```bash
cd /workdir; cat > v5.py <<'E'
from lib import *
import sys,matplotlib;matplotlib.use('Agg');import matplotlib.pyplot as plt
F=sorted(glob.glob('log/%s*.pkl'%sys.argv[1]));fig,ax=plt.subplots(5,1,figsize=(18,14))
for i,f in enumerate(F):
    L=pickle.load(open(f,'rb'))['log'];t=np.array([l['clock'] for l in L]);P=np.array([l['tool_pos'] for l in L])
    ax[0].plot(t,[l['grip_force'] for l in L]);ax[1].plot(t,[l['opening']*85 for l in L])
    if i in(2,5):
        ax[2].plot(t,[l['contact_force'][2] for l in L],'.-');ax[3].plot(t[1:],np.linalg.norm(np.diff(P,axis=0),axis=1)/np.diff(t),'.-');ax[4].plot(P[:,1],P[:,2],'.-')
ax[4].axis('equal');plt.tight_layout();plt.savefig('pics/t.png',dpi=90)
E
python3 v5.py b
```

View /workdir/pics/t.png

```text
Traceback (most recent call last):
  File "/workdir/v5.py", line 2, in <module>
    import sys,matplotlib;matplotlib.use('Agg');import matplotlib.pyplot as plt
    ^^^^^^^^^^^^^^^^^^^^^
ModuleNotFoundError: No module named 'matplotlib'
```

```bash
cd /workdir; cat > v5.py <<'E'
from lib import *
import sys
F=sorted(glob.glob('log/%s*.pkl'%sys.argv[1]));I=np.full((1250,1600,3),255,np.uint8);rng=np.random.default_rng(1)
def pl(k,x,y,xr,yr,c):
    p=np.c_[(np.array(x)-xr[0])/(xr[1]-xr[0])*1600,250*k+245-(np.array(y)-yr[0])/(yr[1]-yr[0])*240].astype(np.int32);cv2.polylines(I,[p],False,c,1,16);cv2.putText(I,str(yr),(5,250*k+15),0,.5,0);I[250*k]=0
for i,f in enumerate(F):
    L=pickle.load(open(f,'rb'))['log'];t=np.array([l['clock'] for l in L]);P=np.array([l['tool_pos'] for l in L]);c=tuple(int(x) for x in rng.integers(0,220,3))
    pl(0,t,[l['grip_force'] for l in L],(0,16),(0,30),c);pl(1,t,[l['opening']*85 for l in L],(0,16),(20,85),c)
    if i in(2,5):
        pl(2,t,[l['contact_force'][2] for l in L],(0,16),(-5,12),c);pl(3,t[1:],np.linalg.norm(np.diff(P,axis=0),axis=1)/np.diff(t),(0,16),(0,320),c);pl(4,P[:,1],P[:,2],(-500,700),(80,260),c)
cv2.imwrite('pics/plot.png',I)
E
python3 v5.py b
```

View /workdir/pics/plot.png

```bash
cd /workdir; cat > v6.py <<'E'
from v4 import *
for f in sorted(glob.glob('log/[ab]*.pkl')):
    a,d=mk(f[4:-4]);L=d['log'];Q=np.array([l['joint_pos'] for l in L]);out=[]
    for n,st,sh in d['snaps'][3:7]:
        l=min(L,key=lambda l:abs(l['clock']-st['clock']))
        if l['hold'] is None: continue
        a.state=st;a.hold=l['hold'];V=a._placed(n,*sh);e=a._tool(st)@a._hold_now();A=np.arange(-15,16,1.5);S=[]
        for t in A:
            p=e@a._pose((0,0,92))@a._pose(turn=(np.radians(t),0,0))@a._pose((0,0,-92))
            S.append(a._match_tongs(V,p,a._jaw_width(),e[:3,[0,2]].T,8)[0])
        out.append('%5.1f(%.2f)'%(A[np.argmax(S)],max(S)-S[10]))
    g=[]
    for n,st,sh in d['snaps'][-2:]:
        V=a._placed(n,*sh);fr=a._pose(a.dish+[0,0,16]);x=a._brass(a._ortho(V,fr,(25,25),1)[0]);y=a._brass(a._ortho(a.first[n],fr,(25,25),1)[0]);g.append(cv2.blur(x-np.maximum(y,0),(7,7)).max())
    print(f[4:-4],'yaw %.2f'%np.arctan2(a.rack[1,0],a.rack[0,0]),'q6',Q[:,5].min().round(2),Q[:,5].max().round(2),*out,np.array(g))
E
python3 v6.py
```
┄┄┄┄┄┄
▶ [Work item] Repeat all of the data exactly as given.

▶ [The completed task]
```bash
cd /workdir; cat > v5.py <<'E'
from lib import *
import sys,matplotlib;matplotlib.use('Agg');import matplotlib.pyplot as plt
F=sorted(glob.glob('log/%s*.pkl'%sys.argv[1]));fig,ax=plt.subplots(5,1,figsize=(18,14))
for i,f in enumerate(F):
    L=pickle.load(open(f,'rb'))['log'];t=np.array([l['clock'] for l in L]);P=np.array([l['tool_pos'] for l in L])
    ax[0].plot(t,[l['grip_force'] for l in L]);ax[1].plot(t,[l['opening']*85 for l in L])
    if i in(2,5):
        ax[2].plot(t,[l['contact_force'][2] for l in L],'.-');ax[3].plot(t[1:],np.linalg.norm(np.diff(P,axis=0),axis=1)/np.diff(t),'.-');ax[4].plot(P[:,1],P[:,2],'.-')
ax[4].axis('equal');plt.tight_layout();plt.savefig('pics/t.png',dpi=90)
E
python3 v5.py b
```

View /workdir/pics/t.png

```text
Traceback (most recent call last):
  File "/workdir/v5.py", line 2, in <module>
    import sys,matplotlib;matplotlib.use('Agg');import matplotlib.pyplot as plt
    ^^^^^^^^^^^^^^^^^^^^^
ModuleNotFoundError: No module named 'matplotlib'
```

```bash
cd /workdir; cat > v5.py <<'E'
from lib import *
import sys
F=sorted(glob.glob('log/%s*.pkl'%sys.argv[1]));I=np.full((1250,1600,3),255,np.uint8);rng=np.random.default_rng(1)
def pl(k,x,y,xr,yr,c):
    p=np.c_[(np.array(x)-xr[0])/(xr[1]-xr[0])*1600,250*k+245-(np.array(y)-yr[0])/(yr[1]-yr[0])*240].astype(np.int32);cv2.polylines(I,[p],False,c,1,16);cv2.putText(I,str(yr),(5,250*k+15),0,.5,0);I[250*k]=0
for i,f in enumerate(F):
    L=pickle.load(open(f,'rb'))['log'];t=np.array([l['clock'] for l in L]);P=np.array([l['tool_pos'] for l in L]);c=tuple(int(x) for x in rng.integers(0,220,3))
    pl(0,t,[l['grip_force'] for l in L],(0,16),(0,30),c);pl(1,t,[l['opening']*85 for l in L],(0,16),(20,85),c)
    if i in(2,5):
        pl(2,t,[l['contact_force'][2] for l in L],(0,16),(-5,12),c);pl(3,t[1:],np.linalg.norm(np.diff(P,axis=0),axis=1)/np.diff(t),(0,16),(0,320),c);pl(4,P[:,1],P[:,2],(-500,700),(80,260),c)
cv2.imwrite('pics/plot.png',I)
E
python3 v5.py b
```

View /workdir/pics/plot.png

```bash
cd /workdir; cat > v6.py <<'E'
from v4 import *
for f in sorted(glob.glob('log/[ab]*.pkl')):
    a,d=mk(f[4:-4]);L=d['log'];Q=np.array([l['joint_pos'] for l in L]);out=[]
    for n,st,sh in d['snaps'][3:7]:
        l=min(L,key=lambda l:abs(l['clock']-st['clock']))
        if l['hold'] is None: continue
        a.state=st;a.hold=l['hold'];V=a._placed(n,*sh);e=a._tool(st)@a._hold_now();A=np.arange(-15,16,1.5);S=[]
        for t in A:
            p=e@a._pose((0,0,92))@a._pose(turn=(np.radians(t),0,0))@a._pose((0,0,-92))
            S.append(a._match_tongs(V,p,a._jaw_width(),e[:3,[0,2]].T,8)[0])
        out.append('%5.1f(%.2f)'%(A[np.argmax(S)],max(S)-S[10]))
    g=[]
    for n,st,sh in d['snaps'][-2:]:
        V=a._placed(n,*sh);fr=a._pose(a.dish+[0,0,16]);x=a._brass(a._ortho(V,fr,(25,25),1)[0]);y=a._brass(a._ortho(a.first[n],fr,(25,25),1)[0]);g.append(cv2.blur(x-np.maximum(y,0),(7,7)).max())
    print(f[4:-4],'yaw %.2f'%np.arctan2(a.rack[1,0],a.rack[0,0]),'q6',Q[:,5].min().round(2),Q[:,5].max().round(2),*out,np.array(g))
E
python3 v6.py
```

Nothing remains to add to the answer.